Translating ribosomes often encounter obstacles that stop them in their tracks: the synthesis of roughly 1 out of every 250 proteins in E. coli ends in failure. Ribosome rescue factors clear stalled ribosomes from truncated or chemically damaged mRNAs, releasing the subunits so that they can be used again. The goal of this proposal is to define the molecular mechanisms by which rescue factors such as tmRNA recognize stalled ribosomes without interfering with ribosomes engaged in productive translation. For over a decade, the consensus has been that ribosome rescue factors act on truncated mRNAs. Biochemical and structural studies indicate that tmRNA selectively reacts with ribosomes where the mRNA tunnel downstream of the ribosomal A site is empty. Yet other critical features of the recognition of stalled ribosomes may have been missed.
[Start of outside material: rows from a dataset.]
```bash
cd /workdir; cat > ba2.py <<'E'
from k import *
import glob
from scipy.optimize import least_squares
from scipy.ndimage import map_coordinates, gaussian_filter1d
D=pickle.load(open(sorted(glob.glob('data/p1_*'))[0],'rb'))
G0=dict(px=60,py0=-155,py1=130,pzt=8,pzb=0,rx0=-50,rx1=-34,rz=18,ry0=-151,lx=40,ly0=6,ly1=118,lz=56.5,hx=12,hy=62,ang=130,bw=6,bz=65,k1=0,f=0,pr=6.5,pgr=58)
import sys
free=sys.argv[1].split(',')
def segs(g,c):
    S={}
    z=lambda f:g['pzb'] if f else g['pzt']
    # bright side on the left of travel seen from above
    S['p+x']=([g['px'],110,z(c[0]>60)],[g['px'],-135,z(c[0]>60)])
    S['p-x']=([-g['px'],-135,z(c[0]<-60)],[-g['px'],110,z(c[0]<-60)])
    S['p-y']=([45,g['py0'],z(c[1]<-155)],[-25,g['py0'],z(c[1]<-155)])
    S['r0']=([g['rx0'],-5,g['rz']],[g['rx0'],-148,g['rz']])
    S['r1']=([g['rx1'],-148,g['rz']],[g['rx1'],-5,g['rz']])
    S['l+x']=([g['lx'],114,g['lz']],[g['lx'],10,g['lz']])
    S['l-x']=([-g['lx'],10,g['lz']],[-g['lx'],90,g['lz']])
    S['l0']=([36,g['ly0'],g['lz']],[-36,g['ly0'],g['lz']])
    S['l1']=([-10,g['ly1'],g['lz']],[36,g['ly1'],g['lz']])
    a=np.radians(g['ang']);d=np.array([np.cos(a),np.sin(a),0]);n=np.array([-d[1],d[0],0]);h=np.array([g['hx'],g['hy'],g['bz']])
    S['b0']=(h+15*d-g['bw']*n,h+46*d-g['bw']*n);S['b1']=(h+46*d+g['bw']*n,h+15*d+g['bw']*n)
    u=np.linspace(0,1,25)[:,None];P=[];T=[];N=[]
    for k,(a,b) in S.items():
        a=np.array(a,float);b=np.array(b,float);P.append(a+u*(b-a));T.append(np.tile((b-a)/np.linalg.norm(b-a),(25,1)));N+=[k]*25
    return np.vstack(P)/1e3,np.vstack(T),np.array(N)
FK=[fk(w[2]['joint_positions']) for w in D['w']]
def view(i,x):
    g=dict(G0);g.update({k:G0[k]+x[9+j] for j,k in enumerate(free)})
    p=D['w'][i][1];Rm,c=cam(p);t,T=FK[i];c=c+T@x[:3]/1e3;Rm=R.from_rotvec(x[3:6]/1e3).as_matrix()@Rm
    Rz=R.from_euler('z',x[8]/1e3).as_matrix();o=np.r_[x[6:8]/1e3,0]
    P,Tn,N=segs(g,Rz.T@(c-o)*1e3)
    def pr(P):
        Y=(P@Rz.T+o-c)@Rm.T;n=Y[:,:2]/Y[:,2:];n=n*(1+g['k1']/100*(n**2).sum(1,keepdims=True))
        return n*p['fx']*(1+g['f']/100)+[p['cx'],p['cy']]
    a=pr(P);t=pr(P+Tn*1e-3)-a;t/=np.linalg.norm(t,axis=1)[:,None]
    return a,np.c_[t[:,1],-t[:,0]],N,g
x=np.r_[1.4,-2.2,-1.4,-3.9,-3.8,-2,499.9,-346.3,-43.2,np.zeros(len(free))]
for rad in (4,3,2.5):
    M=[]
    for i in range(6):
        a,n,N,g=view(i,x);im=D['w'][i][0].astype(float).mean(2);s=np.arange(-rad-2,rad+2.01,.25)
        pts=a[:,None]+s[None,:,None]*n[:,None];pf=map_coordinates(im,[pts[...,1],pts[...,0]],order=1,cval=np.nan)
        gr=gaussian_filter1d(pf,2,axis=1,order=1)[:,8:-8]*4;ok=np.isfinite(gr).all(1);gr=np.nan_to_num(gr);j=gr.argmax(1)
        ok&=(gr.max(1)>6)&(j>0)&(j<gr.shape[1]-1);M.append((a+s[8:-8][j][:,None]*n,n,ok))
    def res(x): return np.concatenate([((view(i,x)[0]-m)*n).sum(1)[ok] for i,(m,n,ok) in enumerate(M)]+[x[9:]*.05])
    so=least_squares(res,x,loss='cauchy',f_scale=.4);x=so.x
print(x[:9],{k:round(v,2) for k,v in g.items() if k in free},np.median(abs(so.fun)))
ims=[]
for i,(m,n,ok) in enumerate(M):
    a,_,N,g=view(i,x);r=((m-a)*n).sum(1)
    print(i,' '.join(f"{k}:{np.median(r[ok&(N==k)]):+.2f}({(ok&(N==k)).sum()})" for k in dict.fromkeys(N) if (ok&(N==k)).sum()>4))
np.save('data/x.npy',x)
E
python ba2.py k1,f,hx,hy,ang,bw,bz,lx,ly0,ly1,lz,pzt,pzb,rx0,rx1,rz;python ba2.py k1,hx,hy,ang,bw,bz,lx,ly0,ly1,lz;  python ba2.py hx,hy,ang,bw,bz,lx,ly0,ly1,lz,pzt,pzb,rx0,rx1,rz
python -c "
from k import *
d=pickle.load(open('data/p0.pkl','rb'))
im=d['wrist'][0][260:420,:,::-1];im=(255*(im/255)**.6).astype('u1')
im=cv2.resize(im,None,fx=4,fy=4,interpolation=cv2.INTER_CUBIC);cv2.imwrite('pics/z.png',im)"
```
A new paradigm has emerged in eukaryotes where stalling leads to ribosome collisions and the formation of a new interface between the small subunits of collided ribosomes. This interface is recognized by an E3 ubiquitin ligase that triggers downstream quality control events on the mRNA. The interactions between the small subunits of bacterial ribosomes in crystal lattices resemble those in collided eukaryotic disomes. Moreover, theoretical models suggest that collisions play a role in lowering protein output when stalling occurs in E. coli. At present, however, there is no direct evidence that collisions promote ribosome rescue in bacteria. We have obtained new data using reporter mRNAs loaded with different ribosome densities that show that ribosome collisions are required for tmRNA to rescue ribosomes stalled in the middle of an mRNA. Furthermore, we can purify these complexes and study their composition and structure: treating cells with an antibiotic that stalls ribosomes generates collided disomes that are nuclease-resistant. Building on these key findings, in Aim 1 we describe unbiased approaches to identify factors that recognize stalled ribosomes, including mass spectrometry of nuclease-resistant disomes and genetic selections against ribosome rescue.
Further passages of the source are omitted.